NYC uses about 50 TWh of electricity per year.
NYC has ~780 square kilometers of land area, and a GHI of 4 kWh/m^2/day, giving a primary solar resource of ~1,100 TWh/year - more than 20x electricity demand.
Let's assume we only place panels over existing impervious surfaces on buildings and parking lots.
(the impervious part of the first 45.5%)
That brings our area to 261 sq km and our solar resource to 380 TWh/year.
With 23% efficient panels and 14% system losses (for dust, inverter losses, etc.) we get 75 TWh/year.
We would need to cover ~2/3 of the impervious surfaces in the "buildings & lots" category to generate as much electricity as NYC consumes.
This leaves open all existing sidewalks, streets, parks, vacant land, airports, etc. and doesn't include any vertical surfaces which could allow for capture of a larger fraction of NYC's primary solar resource.
The power density of solar PV is high enough to turn the densest city in the U.S. into an exporter of electricity.
The power density of solar PV is high enough to turn the densest city in the U.S. into an exporter of electricity.
Build it in Nevada and run wire to connect to the grid.
For commercially viable wind energy, sustained wind speeds of around 9 mph (or 4 meters per second) are typically needed. In the Florida Panhandle, average annual wind speeds are often below this threshold (e.g., Pensacola and Apalachicola typically range from 7.8 to 8.9 mph).
Yeah, we're higher than that. 7-8mph is the floor generally even at night.

heat pumps are only just getting started and will save oodles of energy for space and water heating and even clothes drying
Covering a single flat parking lot with a huge array of panels is a hell of a lot more sensible than dozens of homeowners each individually putting small arrays on their sloped roofs.
SunnyvaleCA says
Covering a single flat parking lot with a huge array of panels is a hell of a lot more sensible than dozens of homeowners each individually putting small arrays on their sloped roofs.
Why? No transmission line loss with the roof solar.
Seems like a regression to have each home handle its own electricity independently. Are we going back 200 years and having each home supply its own food too?
Have you seen the hassle involved with getting permits and whatnot for each individual house?
Hail destroys thousands of acres of eyesores
https://x.com/DallasTexasTV/status/1772799624941568261
Bd6r says
Hail destroys thousands of acres of eyesores
https://x.com/DallasTexasTV/status/1772799624941568261
Another reason to limit solar panels to urban areas like parking lots and to deserts.
Deserts get very little hail, but farmland gets quite a bit.
I drove by this disaster a while ago, it looks apocalyptic.
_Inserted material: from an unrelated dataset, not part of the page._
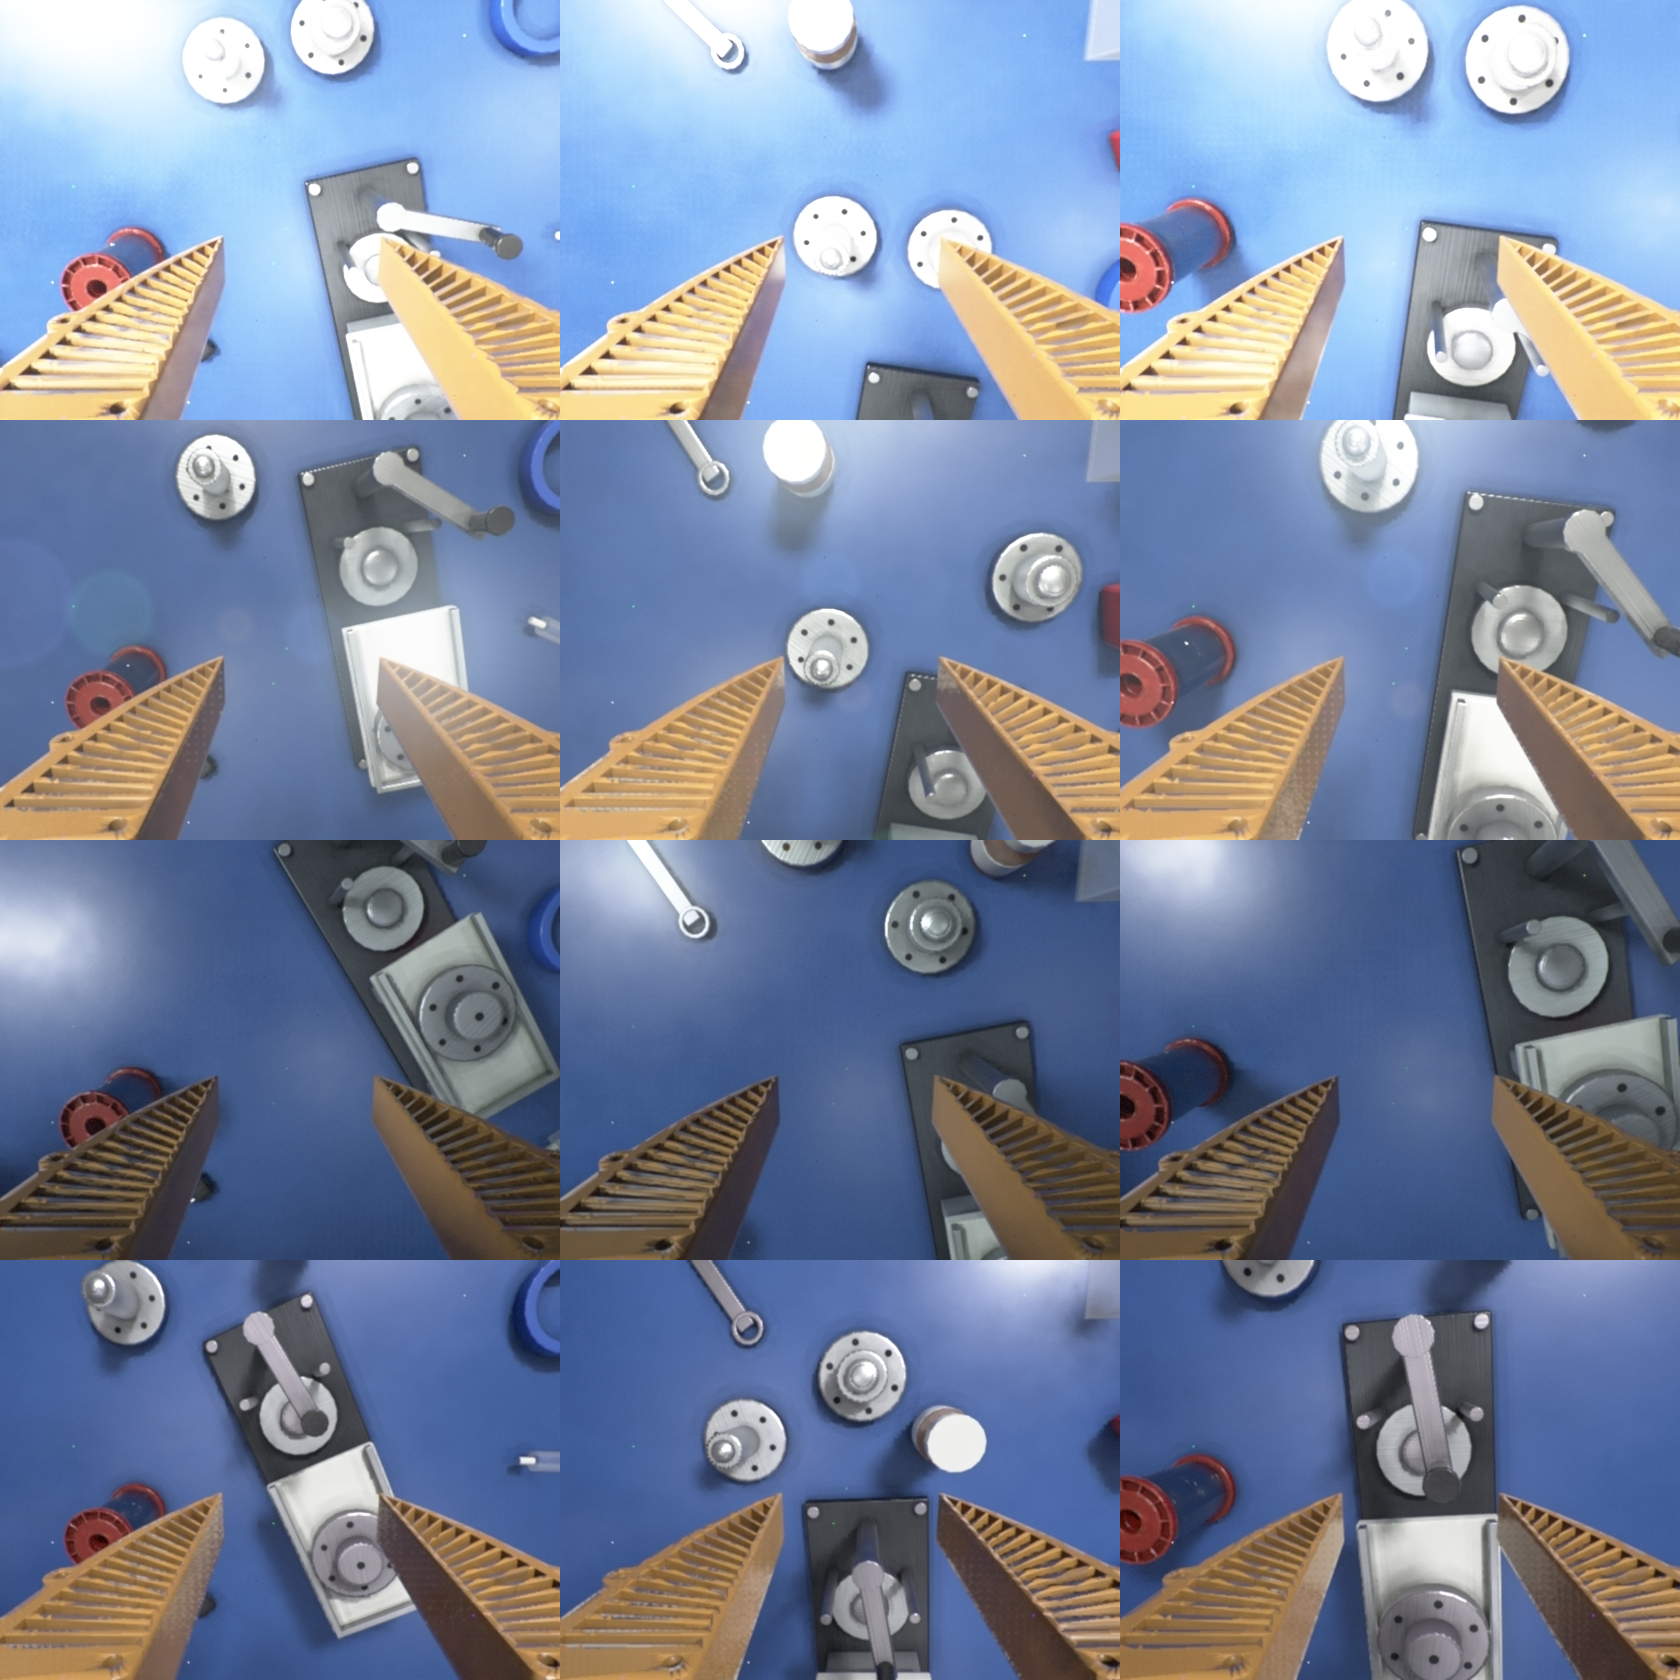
I do not think those can be recycled, they will just bury it in landfills and have cadmium telluride and lead leach from it in an environmentally friendly fashion.
They cut off all trees when building solar farms, even hundreds of years old oaks. Very green indeed. The retards who allow devastation of their inherited family farms get paid something like 600 per acre per year for this and it is 20-30 year contracts. Often contracts do not have clause for panel removal at the end of land lease. Neighbors are usually pissed off since land next to them is dead and may become toxic in future. Hopefully all subsidies are removed so we do not have to suffer this.
Each time, for me, the problem seems that I just don't use enough solar to get the economies of scale to amortize the fixed costs. I run about 8 kWh / day with most of it after the sun goes down.



SunnyvaleCA says
Each time, for me, the problem seems that I just don't use enough solar to get the economies of scale to amortize the fixed costs. I run about 8 kWh / day with most of it after the sun goes down.
Similar to my situation over ten years ago when I purchased a system that might eventually pay for itself (under NEM 2.0). Fast forward to now where PG&Es top rate (non TOU) is $.51 /kWhr.
365 days x 8 kWhr x $.51/kWhr = $1,489
Install was about $10k so almost 15% return tax free.
I would be remiss to not thank the angry tax payers of Pat.net for subsidizing this purchase.
Patrick says
They do it in CA but mostly over school parking lots. I've only seen two business parking lots covered by panels, but every fucking school has them. And this is in the state with insanely high energy costs.Does this mean that school
boards are more business-savvy than businessmen? 🤡
Call me back in twelve years when all of those panels start to fail and become biohazard waste.
At that time, it becomes a cash king in recycling fees for the state.
www.exowatt.com
I did the math of Tesla solar panels. Cost is $17.4K after tax incentives. It would cover my monthly electricity bill of $230/mo on average. Add in a powerwall will increase the cost by $8k. Without the powerwall, it’s about 15% ROI. What am I missing?

So?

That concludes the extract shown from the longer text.